Rules writing is as much a part of the true process of design as anything else.


What’s your playtesting philosophy? How often/early do you playtest? How do you find playtesters?

Everyone knows that there’s no such thing as ‘too much playtesting’, so any playtesting philosophy that espouses anything else is deeply flawed. Genuinely early playtesting can be risky, in that it has the power to kill off ideas before their time and before they have had the chance to develop into something more viable. But playtesting is risky anyway: after all, it’s an invitation for all those aforementioned people to pin you down and tell you how awful it was! (Even worse: “I don’t care about your game.” — Ouch!)

In terms of actually finding playtesters, I am lucky that the game design community in the UK is strong, and that I have helped foster a weekly Playtest UK meetup in Cambridge at my local pub. Family and friends, however willing, can only take you so far. The company of other designers will help, as will any and all chances to get your prototypes in front of the only constituency that matters: the public!


What are some of the biggest obstacles you’ve faced in your work, and how have you overcome them?

The chasm between the design process and actually getting published can be wide and deep; if you want an obstacle: there it is! If your objective is to design professionally, then connecting with and fostering relationships with publishers is a required art. But what makes this difficult isn’t the culture or people in the industry — which are (in my experience) open and generous — it’s whatever obstacles I build (or indeed dig) for myself. Psychologists have a name for this: ‘impostor syndrome’. I think you can learn to be a better marketer, but any designer born with natural, unassailable chutzpah and self-belief has the potential to go a lot further a lot faster. 


How do you handle life/family/work balance?

I am lucky — or at least, that’s one way of looking at it — that I don’t have the same domestic distractions that I imagine other designers must have; although that begs a different question: if I am so free of care, then why am I not more productive? It’s not clear that not having to fight a little to maintain that balance is really such a good thing. There’s such a thing as having too much time on your hands.


How many hours/week do you generally devote to working on games? How many to other business-related activities?

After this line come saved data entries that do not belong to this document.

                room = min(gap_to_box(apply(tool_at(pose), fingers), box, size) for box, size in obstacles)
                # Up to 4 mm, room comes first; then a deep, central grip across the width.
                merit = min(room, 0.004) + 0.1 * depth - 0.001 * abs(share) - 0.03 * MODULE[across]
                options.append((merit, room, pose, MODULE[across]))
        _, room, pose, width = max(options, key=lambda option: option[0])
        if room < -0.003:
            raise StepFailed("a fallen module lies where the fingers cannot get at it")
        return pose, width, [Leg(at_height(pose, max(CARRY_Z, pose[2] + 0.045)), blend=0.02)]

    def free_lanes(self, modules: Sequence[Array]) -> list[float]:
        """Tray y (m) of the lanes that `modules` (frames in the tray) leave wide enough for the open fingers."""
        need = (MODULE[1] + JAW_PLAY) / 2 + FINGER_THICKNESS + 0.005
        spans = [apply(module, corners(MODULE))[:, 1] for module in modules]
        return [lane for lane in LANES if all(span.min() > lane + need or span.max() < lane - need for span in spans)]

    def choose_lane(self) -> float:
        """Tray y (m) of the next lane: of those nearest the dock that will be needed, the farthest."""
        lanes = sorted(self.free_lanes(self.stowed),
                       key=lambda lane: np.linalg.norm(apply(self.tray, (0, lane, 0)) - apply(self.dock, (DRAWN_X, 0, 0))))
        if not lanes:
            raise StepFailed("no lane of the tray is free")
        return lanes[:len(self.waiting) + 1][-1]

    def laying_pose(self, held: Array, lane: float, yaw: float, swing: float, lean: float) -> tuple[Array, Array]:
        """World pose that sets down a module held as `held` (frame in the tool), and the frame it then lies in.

In terms of hours: it feels like the answer is both too many and not enough. (I can however say that “not enough” is definitely the answer when it comes to the other stuff, which is generally admin and therefore no fun at all.) Part of the trick of it has to be to spend enough time doing anything but designing; which is not to say that if you spend too long trying that it simply becomes work, rather that it eventually becomes impossible, and progress slows to a crawl. That’s the moment to put the prototypes away and go and do something else instead!

Of course, as I write these words and mentally pat myself on the back for making such a wise observation, I know that I am terrible at doing this and so need to find a way to summon enough gumption to actually follow my own advice.

Discipline, as someone once observed, is remembering what you want.


What one piece of advice would you give aspiring game designers?

Throw away the game you’re working on and design another one. Come to think of it, this isn’t terrible advice for the more experienced game designer, either.

Who would you like to see answer these questions?

Andrew Sheerin of TerrorBull Games — his perspective on games as the possible agents of political change is fascinating and unique.

Tony Boydell, designer and bon viveur — his answers would definitely have more jokes than mine!

What’s the best advice about life that you’ve ever received?

Someone once said to me “Go live your life.” Wow; that’s it in a nutshell isn’t it? I haven’t cracked that nut just yet. I’m smart enough to realise that makes me a fool. One day I hope to get smarter still.